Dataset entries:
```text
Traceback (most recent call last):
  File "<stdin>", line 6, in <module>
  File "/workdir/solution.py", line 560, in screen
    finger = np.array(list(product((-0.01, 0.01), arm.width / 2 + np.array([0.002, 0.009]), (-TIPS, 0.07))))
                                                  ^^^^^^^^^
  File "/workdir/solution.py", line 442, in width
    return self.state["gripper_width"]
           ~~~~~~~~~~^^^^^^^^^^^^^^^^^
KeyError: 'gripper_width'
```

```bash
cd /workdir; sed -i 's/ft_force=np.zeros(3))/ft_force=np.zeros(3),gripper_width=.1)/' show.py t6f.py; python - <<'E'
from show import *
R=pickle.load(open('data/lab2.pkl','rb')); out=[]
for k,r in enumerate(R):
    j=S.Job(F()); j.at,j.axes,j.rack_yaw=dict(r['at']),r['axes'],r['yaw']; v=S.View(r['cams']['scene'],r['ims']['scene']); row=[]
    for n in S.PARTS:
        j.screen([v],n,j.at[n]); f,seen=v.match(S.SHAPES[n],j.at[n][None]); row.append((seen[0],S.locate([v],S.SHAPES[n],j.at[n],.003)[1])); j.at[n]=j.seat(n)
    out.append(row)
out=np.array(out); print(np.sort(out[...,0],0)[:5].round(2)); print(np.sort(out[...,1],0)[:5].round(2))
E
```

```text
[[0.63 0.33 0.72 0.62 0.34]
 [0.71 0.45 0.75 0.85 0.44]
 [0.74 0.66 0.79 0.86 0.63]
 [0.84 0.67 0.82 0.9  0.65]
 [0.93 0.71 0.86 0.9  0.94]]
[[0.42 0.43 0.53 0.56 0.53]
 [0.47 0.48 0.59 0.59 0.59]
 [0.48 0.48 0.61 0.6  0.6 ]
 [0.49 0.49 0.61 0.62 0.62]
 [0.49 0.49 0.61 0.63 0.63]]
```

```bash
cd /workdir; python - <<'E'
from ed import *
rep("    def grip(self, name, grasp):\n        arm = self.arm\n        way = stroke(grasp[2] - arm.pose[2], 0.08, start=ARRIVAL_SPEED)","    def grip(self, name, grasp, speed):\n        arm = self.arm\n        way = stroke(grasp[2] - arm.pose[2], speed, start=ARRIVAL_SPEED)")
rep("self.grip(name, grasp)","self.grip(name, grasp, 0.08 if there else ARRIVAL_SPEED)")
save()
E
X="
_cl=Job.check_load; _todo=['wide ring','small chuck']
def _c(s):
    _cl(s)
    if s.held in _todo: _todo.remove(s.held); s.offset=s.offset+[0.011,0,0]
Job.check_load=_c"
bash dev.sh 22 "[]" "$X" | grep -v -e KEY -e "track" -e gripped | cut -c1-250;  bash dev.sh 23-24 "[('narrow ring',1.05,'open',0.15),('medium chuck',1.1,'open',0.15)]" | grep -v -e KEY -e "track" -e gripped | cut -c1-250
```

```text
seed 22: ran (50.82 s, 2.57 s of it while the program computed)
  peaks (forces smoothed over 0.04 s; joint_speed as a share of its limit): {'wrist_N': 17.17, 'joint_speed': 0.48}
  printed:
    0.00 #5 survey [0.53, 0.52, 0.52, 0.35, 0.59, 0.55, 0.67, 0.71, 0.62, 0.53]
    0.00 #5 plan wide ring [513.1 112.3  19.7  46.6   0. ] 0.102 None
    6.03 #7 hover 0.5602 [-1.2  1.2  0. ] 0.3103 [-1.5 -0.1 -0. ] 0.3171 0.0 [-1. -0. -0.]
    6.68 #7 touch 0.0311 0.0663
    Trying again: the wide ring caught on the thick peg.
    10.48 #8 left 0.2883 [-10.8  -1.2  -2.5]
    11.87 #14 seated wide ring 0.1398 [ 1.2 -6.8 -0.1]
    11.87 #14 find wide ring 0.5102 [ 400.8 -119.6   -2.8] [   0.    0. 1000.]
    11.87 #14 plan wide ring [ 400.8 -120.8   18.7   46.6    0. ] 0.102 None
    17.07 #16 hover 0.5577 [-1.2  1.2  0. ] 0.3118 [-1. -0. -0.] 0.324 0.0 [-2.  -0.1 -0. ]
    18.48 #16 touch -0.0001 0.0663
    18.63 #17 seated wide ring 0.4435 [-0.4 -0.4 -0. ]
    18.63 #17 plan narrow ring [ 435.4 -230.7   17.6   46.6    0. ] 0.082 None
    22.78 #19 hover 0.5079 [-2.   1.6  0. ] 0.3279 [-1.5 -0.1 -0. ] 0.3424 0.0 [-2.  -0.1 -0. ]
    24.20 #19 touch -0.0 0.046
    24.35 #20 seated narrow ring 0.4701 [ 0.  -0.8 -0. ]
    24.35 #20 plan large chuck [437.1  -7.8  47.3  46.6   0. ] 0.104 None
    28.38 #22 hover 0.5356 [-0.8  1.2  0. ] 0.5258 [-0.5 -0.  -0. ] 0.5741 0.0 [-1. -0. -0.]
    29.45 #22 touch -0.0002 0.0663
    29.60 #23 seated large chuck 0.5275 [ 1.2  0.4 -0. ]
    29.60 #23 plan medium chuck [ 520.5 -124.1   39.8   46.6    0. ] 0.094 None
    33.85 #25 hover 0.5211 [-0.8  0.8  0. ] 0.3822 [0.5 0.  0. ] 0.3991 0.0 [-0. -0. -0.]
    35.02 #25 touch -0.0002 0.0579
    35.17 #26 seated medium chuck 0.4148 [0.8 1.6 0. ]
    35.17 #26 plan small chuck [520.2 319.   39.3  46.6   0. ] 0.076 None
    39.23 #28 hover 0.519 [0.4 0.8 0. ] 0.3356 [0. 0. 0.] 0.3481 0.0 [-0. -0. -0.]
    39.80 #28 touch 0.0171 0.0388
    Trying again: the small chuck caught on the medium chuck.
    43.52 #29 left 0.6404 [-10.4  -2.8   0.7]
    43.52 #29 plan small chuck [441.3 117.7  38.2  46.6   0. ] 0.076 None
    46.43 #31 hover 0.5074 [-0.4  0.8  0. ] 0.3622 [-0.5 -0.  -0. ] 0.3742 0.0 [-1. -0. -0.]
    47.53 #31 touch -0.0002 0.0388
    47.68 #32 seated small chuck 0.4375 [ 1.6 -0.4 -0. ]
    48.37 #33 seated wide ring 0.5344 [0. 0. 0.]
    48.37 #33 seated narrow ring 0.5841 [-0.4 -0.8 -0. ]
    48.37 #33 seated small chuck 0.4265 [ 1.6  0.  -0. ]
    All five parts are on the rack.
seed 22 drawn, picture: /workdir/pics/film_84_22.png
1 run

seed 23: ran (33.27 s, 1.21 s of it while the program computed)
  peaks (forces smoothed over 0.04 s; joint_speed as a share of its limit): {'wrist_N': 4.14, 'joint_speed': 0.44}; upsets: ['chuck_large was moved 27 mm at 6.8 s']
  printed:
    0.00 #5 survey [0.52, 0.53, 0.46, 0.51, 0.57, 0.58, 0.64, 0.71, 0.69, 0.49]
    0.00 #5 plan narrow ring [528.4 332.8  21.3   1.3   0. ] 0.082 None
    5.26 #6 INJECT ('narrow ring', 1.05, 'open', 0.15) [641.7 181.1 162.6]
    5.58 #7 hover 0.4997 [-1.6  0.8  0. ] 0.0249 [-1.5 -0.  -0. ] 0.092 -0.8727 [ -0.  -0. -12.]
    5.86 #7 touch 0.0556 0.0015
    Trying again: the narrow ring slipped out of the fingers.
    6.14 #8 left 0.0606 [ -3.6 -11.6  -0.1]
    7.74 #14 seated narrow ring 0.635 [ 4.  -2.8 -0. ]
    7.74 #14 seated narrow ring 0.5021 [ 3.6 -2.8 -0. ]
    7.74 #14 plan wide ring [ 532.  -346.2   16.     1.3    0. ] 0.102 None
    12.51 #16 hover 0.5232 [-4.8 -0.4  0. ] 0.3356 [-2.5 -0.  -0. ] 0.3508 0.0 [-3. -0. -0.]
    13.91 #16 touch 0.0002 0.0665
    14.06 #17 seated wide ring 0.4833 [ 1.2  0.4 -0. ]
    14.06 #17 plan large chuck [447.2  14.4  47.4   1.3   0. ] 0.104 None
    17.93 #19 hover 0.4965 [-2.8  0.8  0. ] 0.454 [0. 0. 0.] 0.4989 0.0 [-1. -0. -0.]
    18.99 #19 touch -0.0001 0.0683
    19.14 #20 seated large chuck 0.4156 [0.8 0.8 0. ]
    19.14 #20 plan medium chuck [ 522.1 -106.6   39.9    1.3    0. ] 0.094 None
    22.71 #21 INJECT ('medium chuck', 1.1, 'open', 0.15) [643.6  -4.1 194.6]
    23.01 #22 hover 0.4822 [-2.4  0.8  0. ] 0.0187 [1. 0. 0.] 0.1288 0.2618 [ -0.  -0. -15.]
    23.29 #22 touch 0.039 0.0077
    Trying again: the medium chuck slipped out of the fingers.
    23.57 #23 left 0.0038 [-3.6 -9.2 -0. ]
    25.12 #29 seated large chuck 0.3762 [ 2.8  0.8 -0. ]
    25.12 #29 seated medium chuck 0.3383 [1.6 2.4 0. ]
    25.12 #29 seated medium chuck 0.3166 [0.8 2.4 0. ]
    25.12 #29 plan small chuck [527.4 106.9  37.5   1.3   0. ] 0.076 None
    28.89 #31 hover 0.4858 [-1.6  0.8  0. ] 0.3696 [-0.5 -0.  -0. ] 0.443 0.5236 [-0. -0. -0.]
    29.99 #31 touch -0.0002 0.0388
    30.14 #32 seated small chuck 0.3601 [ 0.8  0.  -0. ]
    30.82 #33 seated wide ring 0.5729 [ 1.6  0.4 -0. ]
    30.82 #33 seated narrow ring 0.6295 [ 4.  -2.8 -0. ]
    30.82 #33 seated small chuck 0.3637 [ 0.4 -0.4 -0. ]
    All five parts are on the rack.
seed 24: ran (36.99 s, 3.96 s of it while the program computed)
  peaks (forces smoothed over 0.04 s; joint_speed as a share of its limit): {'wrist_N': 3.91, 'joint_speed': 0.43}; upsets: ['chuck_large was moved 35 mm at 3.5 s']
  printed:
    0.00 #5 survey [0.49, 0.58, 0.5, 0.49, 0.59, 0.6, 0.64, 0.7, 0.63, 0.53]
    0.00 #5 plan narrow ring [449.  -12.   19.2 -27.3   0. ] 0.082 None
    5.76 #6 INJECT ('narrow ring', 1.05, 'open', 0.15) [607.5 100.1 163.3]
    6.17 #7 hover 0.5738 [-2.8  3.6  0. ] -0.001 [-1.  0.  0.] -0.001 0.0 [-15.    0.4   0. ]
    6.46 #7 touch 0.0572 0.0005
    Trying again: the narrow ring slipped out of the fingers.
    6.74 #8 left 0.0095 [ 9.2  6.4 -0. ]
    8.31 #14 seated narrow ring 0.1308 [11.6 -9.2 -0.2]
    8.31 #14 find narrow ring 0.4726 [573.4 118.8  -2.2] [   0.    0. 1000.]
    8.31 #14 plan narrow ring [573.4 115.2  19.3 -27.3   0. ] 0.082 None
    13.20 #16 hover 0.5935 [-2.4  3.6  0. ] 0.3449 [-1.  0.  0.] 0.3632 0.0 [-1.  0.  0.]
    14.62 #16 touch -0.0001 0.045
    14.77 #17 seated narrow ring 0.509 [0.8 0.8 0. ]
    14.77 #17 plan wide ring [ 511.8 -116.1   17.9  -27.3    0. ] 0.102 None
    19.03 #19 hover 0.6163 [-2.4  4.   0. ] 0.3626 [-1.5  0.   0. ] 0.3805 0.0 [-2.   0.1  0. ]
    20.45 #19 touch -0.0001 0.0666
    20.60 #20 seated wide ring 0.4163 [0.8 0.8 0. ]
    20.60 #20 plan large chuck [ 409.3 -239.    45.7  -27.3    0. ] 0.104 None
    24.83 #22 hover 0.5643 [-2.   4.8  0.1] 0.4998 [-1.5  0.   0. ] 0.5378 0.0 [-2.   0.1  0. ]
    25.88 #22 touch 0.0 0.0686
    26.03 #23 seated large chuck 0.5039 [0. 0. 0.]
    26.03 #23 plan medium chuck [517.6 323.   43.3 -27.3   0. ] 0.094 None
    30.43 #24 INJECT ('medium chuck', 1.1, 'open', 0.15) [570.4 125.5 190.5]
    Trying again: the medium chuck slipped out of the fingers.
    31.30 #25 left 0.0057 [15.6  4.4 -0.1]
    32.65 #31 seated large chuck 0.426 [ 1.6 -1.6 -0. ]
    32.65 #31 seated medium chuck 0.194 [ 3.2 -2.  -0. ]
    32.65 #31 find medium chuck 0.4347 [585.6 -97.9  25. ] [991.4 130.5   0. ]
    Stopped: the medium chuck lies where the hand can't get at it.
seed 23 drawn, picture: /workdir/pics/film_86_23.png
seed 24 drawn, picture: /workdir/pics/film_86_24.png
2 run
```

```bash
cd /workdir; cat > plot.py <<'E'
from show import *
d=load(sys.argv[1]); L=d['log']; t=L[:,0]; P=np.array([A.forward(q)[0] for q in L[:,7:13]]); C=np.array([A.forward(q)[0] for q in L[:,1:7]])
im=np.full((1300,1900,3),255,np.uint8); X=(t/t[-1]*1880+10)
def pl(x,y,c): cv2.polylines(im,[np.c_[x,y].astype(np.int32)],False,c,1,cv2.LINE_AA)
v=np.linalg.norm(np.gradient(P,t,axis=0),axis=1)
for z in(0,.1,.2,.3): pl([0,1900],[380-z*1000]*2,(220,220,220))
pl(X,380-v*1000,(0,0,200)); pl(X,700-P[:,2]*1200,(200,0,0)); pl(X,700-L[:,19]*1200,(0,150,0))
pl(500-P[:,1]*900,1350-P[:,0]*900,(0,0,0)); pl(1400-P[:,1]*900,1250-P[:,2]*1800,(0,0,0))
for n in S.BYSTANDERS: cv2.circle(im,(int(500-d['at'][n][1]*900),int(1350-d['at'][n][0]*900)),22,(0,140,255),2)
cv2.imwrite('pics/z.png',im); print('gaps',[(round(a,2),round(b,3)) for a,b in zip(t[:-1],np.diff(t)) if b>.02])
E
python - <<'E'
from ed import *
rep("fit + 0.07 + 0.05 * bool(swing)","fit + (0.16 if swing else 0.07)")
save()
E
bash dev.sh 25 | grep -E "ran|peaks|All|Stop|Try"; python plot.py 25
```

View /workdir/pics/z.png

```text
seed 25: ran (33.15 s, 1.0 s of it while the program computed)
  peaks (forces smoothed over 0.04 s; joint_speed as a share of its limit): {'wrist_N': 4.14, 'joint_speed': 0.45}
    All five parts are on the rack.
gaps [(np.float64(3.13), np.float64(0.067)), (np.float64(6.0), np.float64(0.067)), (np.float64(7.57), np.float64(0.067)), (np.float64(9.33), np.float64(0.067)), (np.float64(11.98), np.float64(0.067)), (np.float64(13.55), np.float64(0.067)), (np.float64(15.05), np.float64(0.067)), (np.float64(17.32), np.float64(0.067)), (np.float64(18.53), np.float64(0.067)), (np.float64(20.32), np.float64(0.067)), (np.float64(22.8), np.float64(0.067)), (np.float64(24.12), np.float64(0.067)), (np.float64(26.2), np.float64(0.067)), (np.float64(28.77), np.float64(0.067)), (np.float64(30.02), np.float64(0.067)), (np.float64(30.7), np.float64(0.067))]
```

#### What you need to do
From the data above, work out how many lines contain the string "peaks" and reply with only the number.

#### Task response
5